Over the weekend, the Texas Attorney General Greg Abbott – who is now running for Governor – got himself in a bit of a mess on social media that should serve as a lesson beyond politics to all business owners. Of course, politics often brings out greater passions in people from the beginning, but it is not difficult to recall times businesses have gotten themselves into similar trouble. And this was such avoidable trouble.

It started when a lawyer named Jeff Rutledge who tweets under the handle “@jefflegal” mentioned Attorney General Abbott in a tweet opining that Abbott will beat Senator Wendy Davis if she runs for Governor because she is an “idiot” and “retard Barbie.” That may not be the most inspired or adult way to express his support for Abbott, but given that the only people who likely saw the tweet were Jeff’s connections who probably agree with his perspective, nothing more might have come of the tweet.

But then the Attorney General greatly magnified Rutledge’s disparaging use of words that many understandably find offensive by replying, “Jeff, thanks for your support.”

The tweets:

Examining the consequences

At first, it was easy to assume that the AGs tweet was simply an accidental auto-response, but the personalization of the tweet by using Rutledge’s first name in the response is beyond the capability of most auto-responders. Then, it was easy to assume that Abbott’s second string, weekend social media intern just wasn’t paying much attention and made the foolish reply.

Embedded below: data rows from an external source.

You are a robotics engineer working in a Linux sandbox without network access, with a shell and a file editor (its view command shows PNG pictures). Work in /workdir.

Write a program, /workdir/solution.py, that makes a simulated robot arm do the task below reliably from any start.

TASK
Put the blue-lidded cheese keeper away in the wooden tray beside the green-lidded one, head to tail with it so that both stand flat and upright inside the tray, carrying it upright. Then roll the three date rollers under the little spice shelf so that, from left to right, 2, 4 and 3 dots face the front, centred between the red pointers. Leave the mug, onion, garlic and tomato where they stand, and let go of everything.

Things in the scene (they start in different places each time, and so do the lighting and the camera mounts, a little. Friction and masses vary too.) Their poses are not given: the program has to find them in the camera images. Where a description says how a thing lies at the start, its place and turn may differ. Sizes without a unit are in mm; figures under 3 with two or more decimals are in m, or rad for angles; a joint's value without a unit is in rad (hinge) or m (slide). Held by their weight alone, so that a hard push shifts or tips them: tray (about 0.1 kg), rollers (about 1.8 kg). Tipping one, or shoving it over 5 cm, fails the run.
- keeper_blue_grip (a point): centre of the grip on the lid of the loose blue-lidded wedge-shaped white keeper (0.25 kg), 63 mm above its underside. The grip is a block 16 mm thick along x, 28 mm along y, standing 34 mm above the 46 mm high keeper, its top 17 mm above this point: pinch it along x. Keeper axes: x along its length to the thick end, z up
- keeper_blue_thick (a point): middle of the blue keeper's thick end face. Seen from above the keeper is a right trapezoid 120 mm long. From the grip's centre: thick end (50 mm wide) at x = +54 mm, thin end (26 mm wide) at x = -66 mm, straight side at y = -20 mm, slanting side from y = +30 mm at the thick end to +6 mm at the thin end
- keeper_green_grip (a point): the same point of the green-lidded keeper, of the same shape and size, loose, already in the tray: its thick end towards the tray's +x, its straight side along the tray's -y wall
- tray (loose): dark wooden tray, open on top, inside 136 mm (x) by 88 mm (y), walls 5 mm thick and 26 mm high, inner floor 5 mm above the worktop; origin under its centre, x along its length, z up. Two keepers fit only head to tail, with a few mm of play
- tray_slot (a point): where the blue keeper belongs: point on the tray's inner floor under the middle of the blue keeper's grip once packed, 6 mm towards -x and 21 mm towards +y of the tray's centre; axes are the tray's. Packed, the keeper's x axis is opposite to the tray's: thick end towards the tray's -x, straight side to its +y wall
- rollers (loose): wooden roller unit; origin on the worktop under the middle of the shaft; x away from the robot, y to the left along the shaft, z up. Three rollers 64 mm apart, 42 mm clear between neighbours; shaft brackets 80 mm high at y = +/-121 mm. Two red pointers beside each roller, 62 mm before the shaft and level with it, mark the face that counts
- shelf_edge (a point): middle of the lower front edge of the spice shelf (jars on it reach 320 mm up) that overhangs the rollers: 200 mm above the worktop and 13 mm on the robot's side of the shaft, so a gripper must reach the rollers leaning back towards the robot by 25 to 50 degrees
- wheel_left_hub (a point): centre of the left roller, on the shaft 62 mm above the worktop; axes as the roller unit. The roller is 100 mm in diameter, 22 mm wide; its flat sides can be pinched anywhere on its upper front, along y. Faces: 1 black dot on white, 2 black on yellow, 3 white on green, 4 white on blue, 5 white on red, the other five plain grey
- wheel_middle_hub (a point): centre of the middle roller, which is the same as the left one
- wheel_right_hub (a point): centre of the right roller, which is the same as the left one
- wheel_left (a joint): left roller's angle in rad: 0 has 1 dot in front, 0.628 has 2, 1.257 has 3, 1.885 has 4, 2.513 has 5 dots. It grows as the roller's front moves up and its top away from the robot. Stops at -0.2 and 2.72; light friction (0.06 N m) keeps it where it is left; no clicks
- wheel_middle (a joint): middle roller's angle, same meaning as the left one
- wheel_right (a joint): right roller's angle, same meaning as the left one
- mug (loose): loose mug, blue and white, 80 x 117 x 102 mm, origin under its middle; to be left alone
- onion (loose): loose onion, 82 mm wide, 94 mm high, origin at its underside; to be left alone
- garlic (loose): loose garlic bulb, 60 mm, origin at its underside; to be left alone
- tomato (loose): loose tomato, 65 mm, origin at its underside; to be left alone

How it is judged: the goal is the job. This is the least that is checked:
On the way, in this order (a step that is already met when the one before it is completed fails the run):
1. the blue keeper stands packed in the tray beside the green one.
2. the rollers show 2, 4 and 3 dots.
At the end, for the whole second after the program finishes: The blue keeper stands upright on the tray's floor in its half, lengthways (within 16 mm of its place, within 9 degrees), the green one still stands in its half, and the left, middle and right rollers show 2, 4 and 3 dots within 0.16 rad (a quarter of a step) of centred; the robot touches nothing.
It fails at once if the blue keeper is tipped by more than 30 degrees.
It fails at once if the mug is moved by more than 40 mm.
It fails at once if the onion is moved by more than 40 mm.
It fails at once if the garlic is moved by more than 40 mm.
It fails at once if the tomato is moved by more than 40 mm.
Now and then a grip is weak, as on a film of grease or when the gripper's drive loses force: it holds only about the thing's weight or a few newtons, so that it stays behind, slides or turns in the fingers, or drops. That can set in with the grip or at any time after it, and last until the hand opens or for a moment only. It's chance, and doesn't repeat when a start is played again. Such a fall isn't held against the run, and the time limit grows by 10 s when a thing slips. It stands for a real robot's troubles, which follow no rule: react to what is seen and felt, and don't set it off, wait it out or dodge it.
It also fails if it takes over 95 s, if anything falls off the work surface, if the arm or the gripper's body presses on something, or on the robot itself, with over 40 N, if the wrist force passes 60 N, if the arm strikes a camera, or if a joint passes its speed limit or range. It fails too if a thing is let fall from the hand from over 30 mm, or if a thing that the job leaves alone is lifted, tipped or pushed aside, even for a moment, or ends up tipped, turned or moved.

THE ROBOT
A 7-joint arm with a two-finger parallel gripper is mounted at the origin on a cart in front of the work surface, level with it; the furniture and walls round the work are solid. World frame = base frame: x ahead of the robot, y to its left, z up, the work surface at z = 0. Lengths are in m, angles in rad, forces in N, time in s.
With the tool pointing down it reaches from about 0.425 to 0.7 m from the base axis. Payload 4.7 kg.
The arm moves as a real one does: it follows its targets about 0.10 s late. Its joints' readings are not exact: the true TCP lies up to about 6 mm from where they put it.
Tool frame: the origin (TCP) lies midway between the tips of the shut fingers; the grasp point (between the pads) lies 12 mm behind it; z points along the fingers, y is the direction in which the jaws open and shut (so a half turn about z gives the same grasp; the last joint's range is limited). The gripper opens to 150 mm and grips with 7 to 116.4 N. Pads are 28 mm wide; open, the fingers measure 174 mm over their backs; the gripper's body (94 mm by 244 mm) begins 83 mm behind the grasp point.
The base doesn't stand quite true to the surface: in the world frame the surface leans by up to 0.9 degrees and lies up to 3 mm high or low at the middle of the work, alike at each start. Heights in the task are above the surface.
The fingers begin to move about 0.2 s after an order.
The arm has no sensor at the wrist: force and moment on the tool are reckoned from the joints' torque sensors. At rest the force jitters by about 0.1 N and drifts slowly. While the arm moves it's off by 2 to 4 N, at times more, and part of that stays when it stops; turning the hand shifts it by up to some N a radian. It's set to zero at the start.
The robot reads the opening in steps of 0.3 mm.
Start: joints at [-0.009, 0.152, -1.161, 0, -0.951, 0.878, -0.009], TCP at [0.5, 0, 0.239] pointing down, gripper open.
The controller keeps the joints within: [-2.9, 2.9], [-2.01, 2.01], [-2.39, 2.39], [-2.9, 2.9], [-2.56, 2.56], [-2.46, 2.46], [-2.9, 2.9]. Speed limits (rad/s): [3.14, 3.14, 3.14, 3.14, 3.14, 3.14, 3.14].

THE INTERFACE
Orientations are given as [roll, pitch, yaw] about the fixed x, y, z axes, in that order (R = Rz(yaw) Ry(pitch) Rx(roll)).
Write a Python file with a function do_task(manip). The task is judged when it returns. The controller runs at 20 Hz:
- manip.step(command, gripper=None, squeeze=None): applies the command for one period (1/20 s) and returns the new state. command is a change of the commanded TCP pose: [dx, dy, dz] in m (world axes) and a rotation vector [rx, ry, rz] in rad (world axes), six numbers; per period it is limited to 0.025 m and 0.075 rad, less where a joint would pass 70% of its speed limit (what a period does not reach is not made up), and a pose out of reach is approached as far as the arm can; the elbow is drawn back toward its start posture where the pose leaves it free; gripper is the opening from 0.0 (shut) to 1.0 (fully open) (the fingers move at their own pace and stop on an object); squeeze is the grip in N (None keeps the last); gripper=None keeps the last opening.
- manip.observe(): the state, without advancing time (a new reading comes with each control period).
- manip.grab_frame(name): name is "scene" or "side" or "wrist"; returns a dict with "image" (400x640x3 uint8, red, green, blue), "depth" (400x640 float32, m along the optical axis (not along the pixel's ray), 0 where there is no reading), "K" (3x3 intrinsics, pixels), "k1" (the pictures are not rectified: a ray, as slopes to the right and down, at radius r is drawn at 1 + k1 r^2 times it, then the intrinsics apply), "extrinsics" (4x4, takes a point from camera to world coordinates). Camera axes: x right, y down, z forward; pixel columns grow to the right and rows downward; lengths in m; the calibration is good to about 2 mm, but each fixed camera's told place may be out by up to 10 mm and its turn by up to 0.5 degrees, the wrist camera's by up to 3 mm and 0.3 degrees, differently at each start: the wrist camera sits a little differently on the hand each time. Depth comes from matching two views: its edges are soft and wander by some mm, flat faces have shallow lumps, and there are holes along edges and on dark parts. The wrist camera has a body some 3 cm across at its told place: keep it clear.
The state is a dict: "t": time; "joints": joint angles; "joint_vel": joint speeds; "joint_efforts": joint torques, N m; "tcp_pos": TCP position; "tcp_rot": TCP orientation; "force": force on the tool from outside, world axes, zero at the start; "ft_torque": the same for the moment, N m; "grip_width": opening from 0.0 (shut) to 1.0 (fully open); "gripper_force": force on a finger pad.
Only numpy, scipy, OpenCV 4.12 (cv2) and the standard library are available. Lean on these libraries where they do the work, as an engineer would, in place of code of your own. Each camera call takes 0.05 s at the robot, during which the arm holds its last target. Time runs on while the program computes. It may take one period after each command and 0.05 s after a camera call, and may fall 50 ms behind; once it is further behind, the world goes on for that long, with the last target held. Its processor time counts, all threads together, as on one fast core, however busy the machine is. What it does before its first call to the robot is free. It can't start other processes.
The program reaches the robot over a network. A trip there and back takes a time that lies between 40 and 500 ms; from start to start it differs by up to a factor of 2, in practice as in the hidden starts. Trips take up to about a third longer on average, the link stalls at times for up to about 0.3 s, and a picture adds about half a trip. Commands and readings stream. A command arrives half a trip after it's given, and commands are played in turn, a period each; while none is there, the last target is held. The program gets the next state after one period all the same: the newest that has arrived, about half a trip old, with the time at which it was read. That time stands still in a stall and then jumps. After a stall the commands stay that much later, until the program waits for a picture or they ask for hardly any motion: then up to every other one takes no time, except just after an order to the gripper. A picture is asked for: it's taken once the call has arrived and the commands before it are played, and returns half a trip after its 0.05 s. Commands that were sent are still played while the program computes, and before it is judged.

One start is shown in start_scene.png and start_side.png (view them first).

Later, though, Abbott’s campaign insisted that the Attorney General handles this particular account himself.

While the social media intern would likely have been removed from the position, what are the consequences for Abbott?

Running your business, you can assume that there are several perspective on your service or product: There are fans who will start out giving you support and the benefit of the doubt when you mess up; there detractors of your product or service who will make the worst of anything you do; and then there are those with no formed opinion about you or what you do.

Abbot urges people to stay positive, but is damage done?

Abbott’s supporters and opponents will behave predictably, as will your customers and detractors, but what of all of those you have yet to reach? Would you want this type of situation to be the first impression you made on a potential customer? If you look at the Twitter feed regarding this situation, most of the people engaged are already supporters or opponents, but some are simply offended by the AG’s implicit support of the use of the offensive language by Mr. Rutledge.

Understand that while social media can be very beneficial to your company, at any moment someone can jefflegal you, and you should know how to handle it. The best bet in this type of situation is either not to engage or to make clear that you do not condone the use of demeaning language. But beyond that, you should have a business communications plan in place to guide you and your employee’s behavior when situations arise that could ultimately harm your company.